My signature wrapper. I recognized it immediately, the custom gold foil I’d ordered from a specialty supplier in Belgium. Because I was extra like that. But this one looked like it had survived a small war. It was creased, torn at one corner, and smudged with fingerprint marks.

My mind immediately jumped to quality control scenarios. Was this a complaint? Had he found a shell fragment? A hair? Had someone gotten food poisoning? My heart rate kicked up a notch.

“Do you know what this is?” he demanded.

It wasn’t a real question. It was the presentation of Exhibit A, the opening statement in a trial where he was simultaneously the judge, jury, and ridiculously oversized executioner. I half expected him to pull out a gavel and bang it on my counter.

“A wrapper?” I offered, because stating the obvious seemed like the safest bet.

“It is contraband.” He leaned over the counter, and suddenly the warm, sweet air of my shop was cut with something else entirely. He smelled of clean sweat, damp earth, and the sharp, electric scent of the air after a thunderstorm.
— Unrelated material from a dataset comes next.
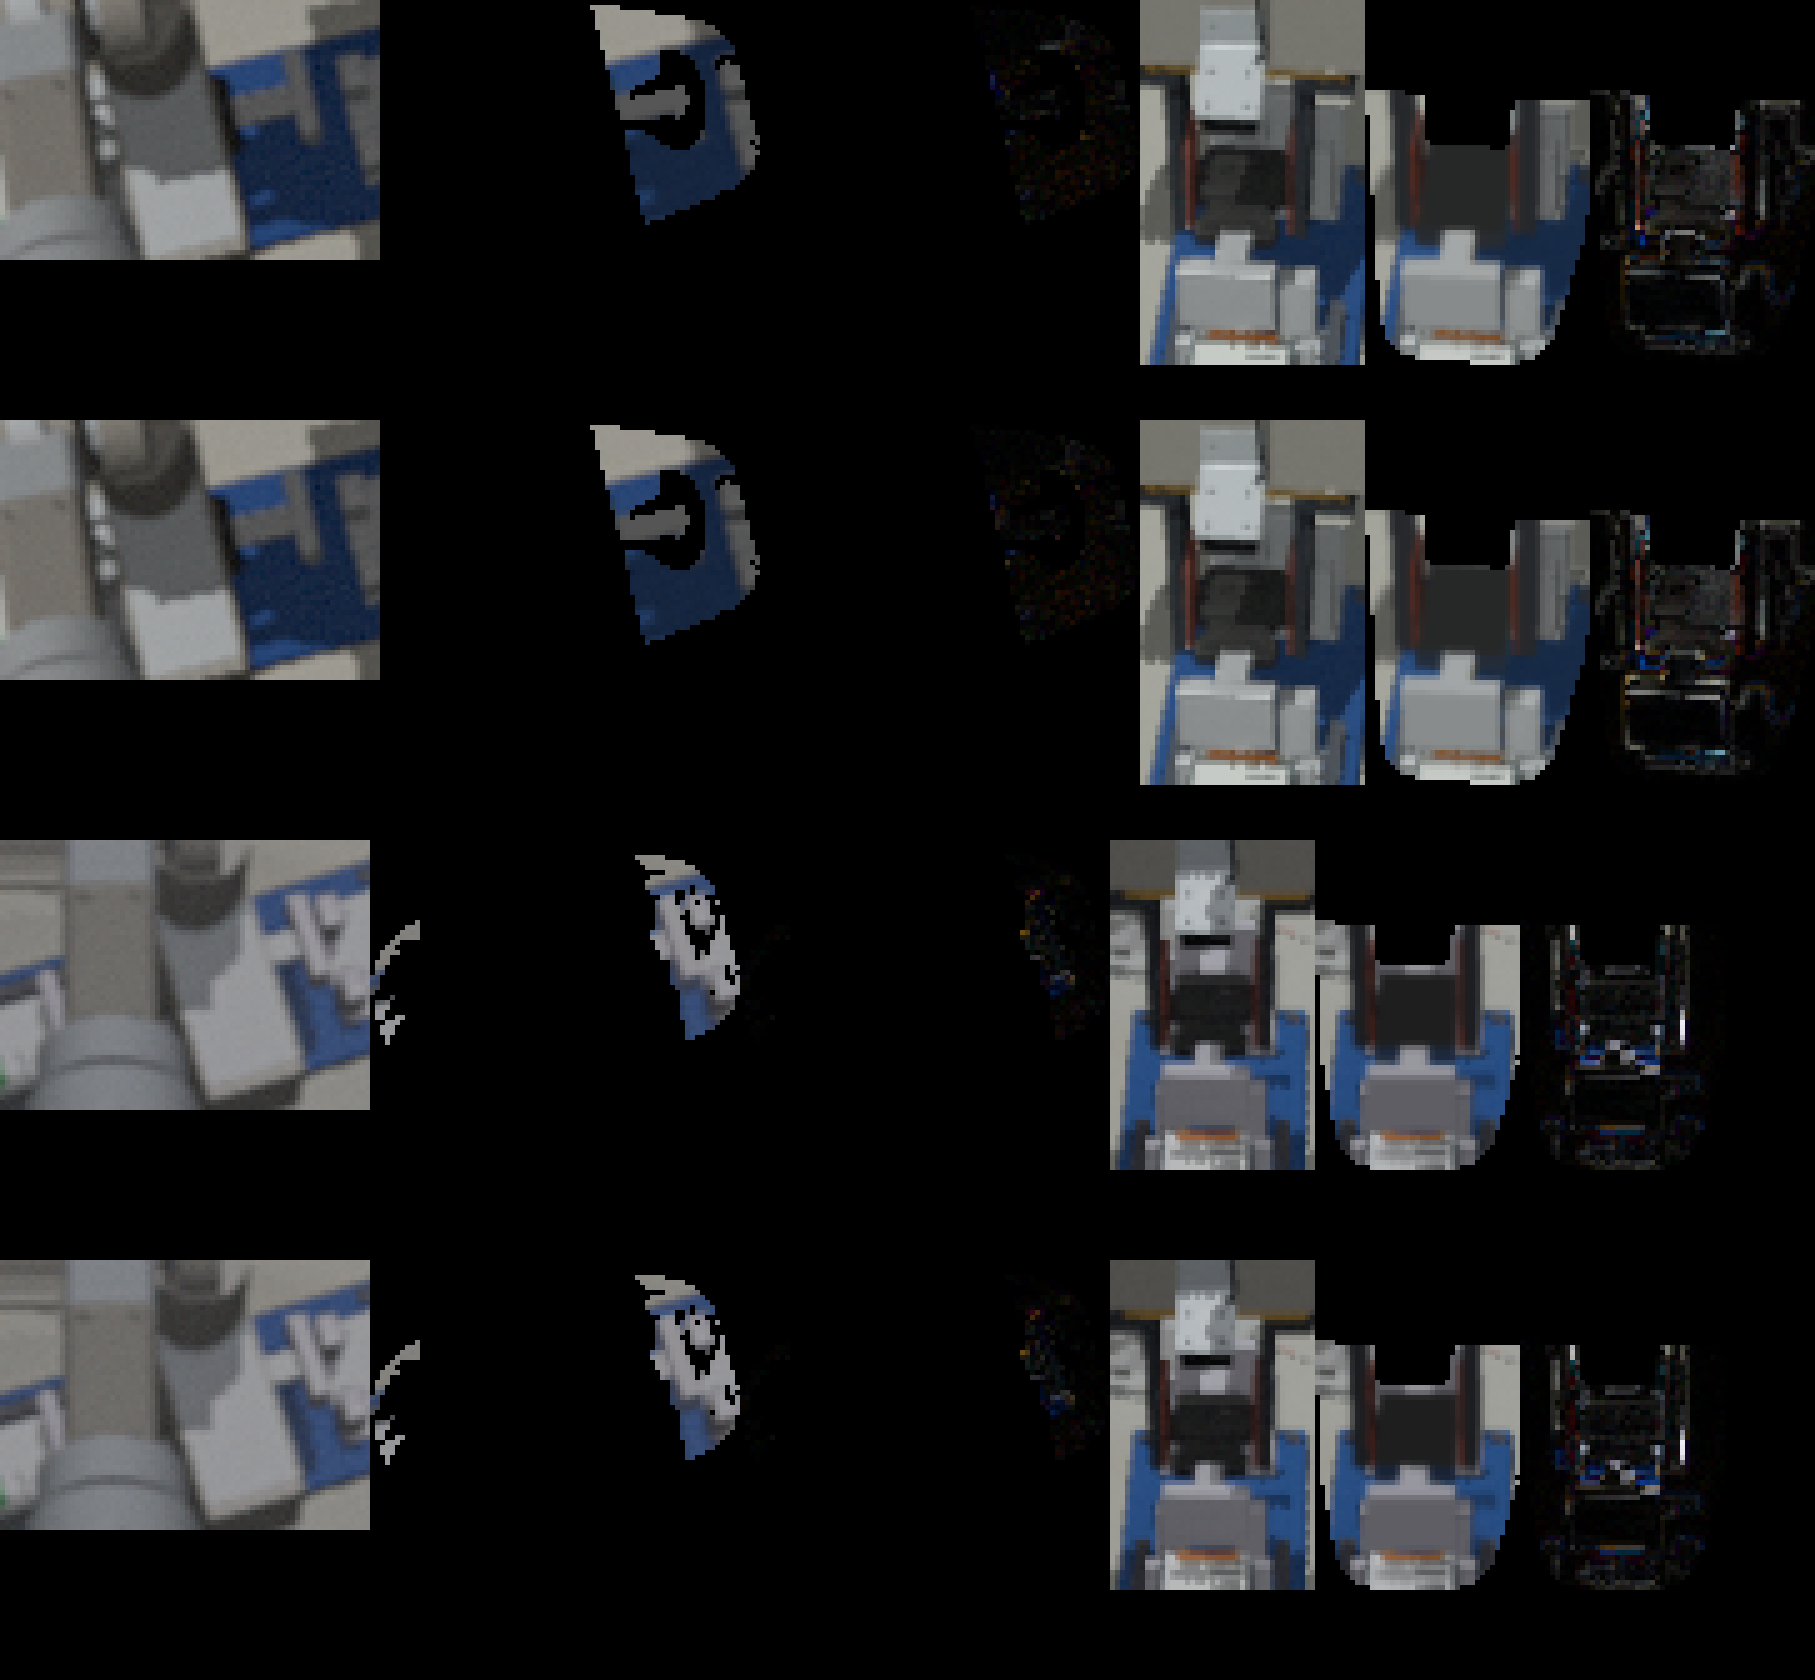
It was a wild, primal smell that had absolutely no place amongst my neat rows of ganache and carefully arranged bonbons.

It distracted me so thoroughly that I almost missed his next words.

“You are the supplier. You are the one feeding him.”

Supplier? Feeding? The sheer, deadpan seriousness of it was breathtaking in its absurdity. He was talking about my handcrafted artisan truffles as if they were illegal narcotics. As if I was running some kind of black market chocolate operation out of my cheerful pastel shop.

“Feeding who?” I managed, trying very hard to stay serious.

Just as I was about to ask if I needed to lawyer up, the bell above the door let out another frantic jangle. Barnaby stumbled in, panting, his face slick with sweat. His sweater vest was askew, one side tucked into his khakis while the other hung loose. His glasses were slightly crooked on his nose.

“Hazel! I am so, so sorry,” he gasped, rushing toward the counter as if seeking political asylum. He actually grabbed the edge of the counter for support, his knuckles going white. “H-He gets intense.”

“Er… Don’t worry about it,” I replied. “I take it… the two of you are friends.”

Barnaby gestured helplessly at the mountain of muscle beside me, his hand shaking slightly. “This is my brother, Brok.”

“Oh! Of course. Brothers. I can totally see the resemblance.”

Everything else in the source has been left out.